Bei dem Anwesen an der Ecke Fritz-Schaefler-Straße zum Matezneberg handelt es sich laut Denkmalliste um ein zweigeschossiges, verputztes Fachwerkhaus mit Satteldach aus dem 17. Jahrhundert. Die Bauzeit wird auf nach 1600 datiert. Der vordere Raum zum Matzenberg weist eine Stuckdecke aus dem 18. Jahrhundert auf. Bis zuletzt wurde das Gebäude als Wohnhaus genutzt und stand vor dem Umbau einige Jahre leer. Ursprünglich war das Gebäude um etwa ein Drittel länger; der hintere Teil wurde abgebrochen und durch einen Anbau ersetzt, der in der Zwischenzeit ebenfalls abgebrochen wurde. Ablesbar ist dies daran, dass die Rückwand nicht als Außenwand, sondern als Fachwerkinnenwand ausgeführt ist. Auch der darunterliegende Gewölbekeller setzt sich ohne Schildwand fort – die fehlende Schildwand stellte bautechnisch eine besondere Herausforderung dar.

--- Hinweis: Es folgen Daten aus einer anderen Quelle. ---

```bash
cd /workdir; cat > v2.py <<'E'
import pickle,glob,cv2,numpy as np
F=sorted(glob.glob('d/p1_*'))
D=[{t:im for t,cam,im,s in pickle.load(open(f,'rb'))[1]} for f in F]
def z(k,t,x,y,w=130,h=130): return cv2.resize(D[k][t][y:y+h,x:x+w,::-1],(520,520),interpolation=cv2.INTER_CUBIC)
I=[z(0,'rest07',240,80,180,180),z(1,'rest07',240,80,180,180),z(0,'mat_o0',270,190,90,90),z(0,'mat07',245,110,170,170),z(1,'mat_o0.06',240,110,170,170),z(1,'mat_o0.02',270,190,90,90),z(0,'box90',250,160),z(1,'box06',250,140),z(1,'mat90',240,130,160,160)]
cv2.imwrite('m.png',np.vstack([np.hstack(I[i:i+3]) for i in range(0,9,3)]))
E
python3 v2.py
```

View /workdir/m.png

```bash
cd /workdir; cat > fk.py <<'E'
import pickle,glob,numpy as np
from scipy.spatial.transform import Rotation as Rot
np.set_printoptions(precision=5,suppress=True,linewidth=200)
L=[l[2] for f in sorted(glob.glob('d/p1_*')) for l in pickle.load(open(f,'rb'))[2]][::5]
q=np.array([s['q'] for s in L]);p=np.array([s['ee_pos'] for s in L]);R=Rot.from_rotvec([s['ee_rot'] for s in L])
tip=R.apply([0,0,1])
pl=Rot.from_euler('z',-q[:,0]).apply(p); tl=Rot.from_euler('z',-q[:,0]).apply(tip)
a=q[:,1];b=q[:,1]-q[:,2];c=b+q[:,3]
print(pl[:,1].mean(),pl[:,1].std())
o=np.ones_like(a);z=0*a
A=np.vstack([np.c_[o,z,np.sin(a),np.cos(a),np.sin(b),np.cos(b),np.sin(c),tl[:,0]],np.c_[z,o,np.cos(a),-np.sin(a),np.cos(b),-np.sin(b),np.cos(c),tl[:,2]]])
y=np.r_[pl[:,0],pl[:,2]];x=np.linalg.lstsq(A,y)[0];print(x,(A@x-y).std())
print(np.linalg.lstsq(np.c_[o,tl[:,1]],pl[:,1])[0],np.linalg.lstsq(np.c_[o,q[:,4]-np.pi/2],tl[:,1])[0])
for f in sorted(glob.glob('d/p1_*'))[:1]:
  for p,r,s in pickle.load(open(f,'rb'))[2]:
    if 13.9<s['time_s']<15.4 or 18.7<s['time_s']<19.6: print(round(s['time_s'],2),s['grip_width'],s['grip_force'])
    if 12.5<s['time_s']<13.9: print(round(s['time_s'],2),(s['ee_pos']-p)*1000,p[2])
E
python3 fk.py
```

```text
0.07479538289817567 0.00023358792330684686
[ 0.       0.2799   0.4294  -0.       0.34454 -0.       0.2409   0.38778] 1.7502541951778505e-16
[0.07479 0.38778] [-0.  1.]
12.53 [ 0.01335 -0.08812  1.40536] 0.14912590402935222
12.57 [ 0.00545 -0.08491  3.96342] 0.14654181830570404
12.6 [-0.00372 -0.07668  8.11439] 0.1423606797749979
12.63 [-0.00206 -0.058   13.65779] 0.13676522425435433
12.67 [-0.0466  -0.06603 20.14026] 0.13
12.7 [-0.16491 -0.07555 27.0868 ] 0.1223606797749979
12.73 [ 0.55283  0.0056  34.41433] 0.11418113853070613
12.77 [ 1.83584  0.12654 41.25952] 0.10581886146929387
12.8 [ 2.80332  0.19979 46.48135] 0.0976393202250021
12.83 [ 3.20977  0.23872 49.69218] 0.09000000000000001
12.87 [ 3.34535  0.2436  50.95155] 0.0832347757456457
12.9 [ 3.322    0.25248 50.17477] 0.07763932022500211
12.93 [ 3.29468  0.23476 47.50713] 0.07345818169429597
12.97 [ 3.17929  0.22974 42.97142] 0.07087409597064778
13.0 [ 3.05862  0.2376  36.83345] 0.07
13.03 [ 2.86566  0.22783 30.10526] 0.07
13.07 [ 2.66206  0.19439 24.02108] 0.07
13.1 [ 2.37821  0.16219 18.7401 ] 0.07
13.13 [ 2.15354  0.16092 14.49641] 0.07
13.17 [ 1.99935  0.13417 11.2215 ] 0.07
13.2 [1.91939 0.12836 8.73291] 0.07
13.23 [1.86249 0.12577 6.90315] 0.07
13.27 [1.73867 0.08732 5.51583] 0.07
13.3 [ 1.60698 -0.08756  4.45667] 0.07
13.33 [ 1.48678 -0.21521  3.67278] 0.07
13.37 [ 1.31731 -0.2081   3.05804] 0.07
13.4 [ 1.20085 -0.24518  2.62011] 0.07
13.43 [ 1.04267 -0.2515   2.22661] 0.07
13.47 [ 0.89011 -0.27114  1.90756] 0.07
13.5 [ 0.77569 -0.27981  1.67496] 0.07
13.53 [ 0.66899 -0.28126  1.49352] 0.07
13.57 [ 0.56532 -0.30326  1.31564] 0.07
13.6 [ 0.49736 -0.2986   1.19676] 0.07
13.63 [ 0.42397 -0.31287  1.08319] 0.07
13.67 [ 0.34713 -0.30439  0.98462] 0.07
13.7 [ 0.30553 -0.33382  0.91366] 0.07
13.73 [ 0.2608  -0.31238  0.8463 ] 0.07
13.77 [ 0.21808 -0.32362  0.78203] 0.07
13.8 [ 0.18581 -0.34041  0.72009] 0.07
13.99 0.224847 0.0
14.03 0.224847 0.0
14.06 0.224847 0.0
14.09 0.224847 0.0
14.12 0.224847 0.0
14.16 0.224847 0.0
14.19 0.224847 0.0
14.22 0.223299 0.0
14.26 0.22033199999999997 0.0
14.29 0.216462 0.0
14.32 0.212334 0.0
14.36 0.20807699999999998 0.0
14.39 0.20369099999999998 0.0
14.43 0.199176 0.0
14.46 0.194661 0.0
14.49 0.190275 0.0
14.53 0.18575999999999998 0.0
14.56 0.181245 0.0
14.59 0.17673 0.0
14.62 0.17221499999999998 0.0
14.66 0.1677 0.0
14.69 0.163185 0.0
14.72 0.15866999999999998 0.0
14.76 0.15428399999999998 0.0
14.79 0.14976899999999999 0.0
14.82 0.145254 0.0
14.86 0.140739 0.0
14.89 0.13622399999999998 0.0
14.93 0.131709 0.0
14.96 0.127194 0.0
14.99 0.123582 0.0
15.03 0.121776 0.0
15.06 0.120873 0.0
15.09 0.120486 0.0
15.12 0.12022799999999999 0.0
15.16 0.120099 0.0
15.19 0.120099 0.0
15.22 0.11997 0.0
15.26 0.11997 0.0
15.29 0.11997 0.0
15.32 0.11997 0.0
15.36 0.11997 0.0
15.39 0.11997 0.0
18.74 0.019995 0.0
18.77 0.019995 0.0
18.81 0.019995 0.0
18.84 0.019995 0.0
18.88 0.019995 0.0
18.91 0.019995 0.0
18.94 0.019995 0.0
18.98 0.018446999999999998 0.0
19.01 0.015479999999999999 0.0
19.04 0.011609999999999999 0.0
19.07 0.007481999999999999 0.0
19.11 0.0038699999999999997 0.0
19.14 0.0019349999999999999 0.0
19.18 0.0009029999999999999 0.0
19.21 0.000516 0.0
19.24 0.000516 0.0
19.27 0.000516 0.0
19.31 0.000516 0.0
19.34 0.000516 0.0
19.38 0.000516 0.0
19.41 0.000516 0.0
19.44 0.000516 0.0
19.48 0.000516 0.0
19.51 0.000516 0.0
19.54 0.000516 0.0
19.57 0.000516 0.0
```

Verlängerung in originaler Kubatur
Das nahezu quadratische Gebäude erhielt eine Verlängerung in gleicher Kubatur und kommt damit der ursprünglich vorhandenen Bauform wieder nahe. Das Dach erstreckt sich als bindende Klammer über beide Gebäudeteile. Der Neubau ist lichtdurchflutet und bildet mit einer großen Faltschiebetür einen fließenden Übergang zum Freibereich vor dem Gebäude. Das renovierte Fachwerkhaus erhält durch diese Gestalt seine ortsbildprägenden Eigenschaften zurück und stellt – neben dem benachbarten renovierten Fachwerkhaus der Burgenvereinigung – ein weiteres Leuchtturmprojekt für die Gemeinde Eschau dar, das auch als Vorbild für weitere private Sanierungsmaßnahmen dienen soll.
Nutzung für Allgemeinheit und LAG-Mainviereck
Das Gebäude dient der Allgemeinheit. Im Raum im Erdgeschoss des Anbaus können kleinere Veranstaltungen stattfinden; er kann von Vereinen und Organisationen genutzt werden, auch um das kulturelle Leben in der Gemeinde zu fördern. Im restlichen Gebäude hat die LAG-Mainviereck ihre Heimat gefunden. Es sind Büro- und Besprechungsräume entstanden, die modernsten Ansprüchen gerecht werden. Das Bodenniveau des Erdgeschosses wurde abgesenkt, um verträgliche Raumhöhen für eine zeitgemäße Nutzung zu erhalten. Über einen Plattformlift vor dem Gebäude ist das EHRE-Haus im Erdgeschoss barrierefrei zugänglich; im Erdgeschoss des Fachwerkhauses wurde ein Behinderten-WC eingebaut.
Außenanlage mit ökologischen Akzenten
Die Außenanlage im Umgriff um das Gebäude verfügt nur über eine kleine Grundfläche – umso wichtiger war deren Gestaltung. Es wurde die maximal mögliche Grünfläche und Bepflanzung im Innerort hergestellt, die das Gebäude zusätzlich hervorhebt. Die Abgrenzung zum Nachbarn erfolgt durch eine Bepflanzung mit Büschen und kleinen Bäumen. Ökologisch hervorzuheben ist die Ausbildung einer Lehmpfütze, die den im Baugebiet angesiedelten Schwalben als Tränke dient.
Nachhaltigkeit durch Weiternutzung und natürliche Materialien
Ein seit Jahrhunderten genutztes Gebäude wird weitergenutzt und ist zukunftssicher für die nächsten Jahrzehnte. Beheizt wird das Gebäude mit einer Luftwärmepumpe, auf dem Dach wurde eine Photovoltaikanlage installiert. Verwendet wurden natürliche Materialien wie Holzflexdämmung, Holzweichfaserplatten sowie Lehm- und Kalkputz.